Suatu pagi saya mendadak kedatangan tamu. Jumlahnya lumayan banyak. Saya bergegas ke Pasar Legi Jombang, membeli nasi pecel Mbok Tini. Dua puluh lima bungkus nasi pecel saya pesan.
"Pokoknya jangan dibeli semua," kata Mbok Tini menegaskan. "Saya beri sepuluh bungkus saja. Yang lima belas bungkus Sampean beli di penjual nasi pecel yang lain." Â
Kaget saya oleh jawaban Simbah. "Kenapa, Mbah?"
"Kalau dibeli semua, pembeli yang lain bagaimana? Kasihan mereka tidak bisa sarapan," ucapnya datar.
Nah, saya tidak bisa berkata apa-apa lagi. Saya nyerah, meskipun dalam pikiran saya berkecamuk banyak hal.
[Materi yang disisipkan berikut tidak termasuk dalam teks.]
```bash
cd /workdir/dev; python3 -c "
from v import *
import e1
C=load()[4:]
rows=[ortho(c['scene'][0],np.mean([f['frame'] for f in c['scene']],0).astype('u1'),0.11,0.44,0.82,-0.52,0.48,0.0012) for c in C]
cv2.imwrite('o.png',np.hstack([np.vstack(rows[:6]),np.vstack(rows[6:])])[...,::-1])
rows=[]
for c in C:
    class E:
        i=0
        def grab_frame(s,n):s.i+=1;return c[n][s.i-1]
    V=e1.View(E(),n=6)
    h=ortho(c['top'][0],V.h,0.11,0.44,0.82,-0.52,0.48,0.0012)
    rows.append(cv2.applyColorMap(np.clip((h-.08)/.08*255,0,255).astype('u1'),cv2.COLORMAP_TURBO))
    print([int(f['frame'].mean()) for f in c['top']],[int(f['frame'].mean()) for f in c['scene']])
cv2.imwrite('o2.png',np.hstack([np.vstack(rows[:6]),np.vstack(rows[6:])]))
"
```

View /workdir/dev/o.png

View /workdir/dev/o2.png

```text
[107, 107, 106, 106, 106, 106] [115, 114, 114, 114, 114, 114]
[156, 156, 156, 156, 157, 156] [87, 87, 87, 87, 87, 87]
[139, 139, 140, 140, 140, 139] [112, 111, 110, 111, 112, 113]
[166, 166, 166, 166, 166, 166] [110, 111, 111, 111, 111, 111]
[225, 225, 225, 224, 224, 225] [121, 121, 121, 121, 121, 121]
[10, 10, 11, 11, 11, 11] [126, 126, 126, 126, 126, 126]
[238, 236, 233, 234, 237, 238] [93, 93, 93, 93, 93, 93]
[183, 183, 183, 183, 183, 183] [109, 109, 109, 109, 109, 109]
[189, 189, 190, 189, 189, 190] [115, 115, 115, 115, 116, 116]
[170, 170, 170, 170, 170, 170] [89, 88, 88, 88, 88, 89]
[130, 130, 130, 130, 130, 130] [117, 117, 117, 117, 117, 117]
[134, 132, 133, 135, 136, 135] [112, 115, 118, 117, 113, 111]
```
Kedatangan tamu secara mendadak dalam jumlah lumayan banyak membuat saya tidak memiliki persiapan yang memadai. Saya pun melakukan "panic buying". Yang jadi sasaran adalah nasi pecel Mbok Tini.
Untungnya, Mbok Tini bukan pedagang kapitalis yang mengeruk keuntungan di tengah kepanikan saya. Ia "manusia tradisional" yang meyakini laba materi atau laba uang bukan satu-satunya keuntungan. Ia menolak dagangannya saya borong demi menjaga "stabilitas" hubungan kemanusiaan dengan pembeli atau pelanggan yang lain.
Bagi Mbok Tini berjualan nasi pecel selain sebagai ikhtiar mendapatkan rezeki, juga sebagai "metode" menjalin hubungan kekeluargaan, kemesraan, kebaikan, kebijaksanaan sesama manusia. Ia bukan sekadar pedagang nasi pecel. Mbok Tini adalah manusia yang otentik.
Karena Semua adalah Keluarga Â
Tidak bisa dibayangkan apabila panic buying itu menimpa mayoritas warga masyarakat akibat tiba-tiba didatangi tamu yang tidak kasat mata: virus SARS-Coc-2 . Sedangkan Mbok Tini-nya diperankan oleh para pedagang bermental kapitalis.
Simulasi "chaos"-nya bisa cukup beragam dan berbahaya. Barang yang dibutuhkan masyarakat tiba-tiba lenyap di pasaran. Harga kebutuhan pokok melambung. Perekonomian oleng. Serta sejumlah kondisi krisis lainnya, yang pada akhirnya berimbas pada stabilitas sistem keuangan.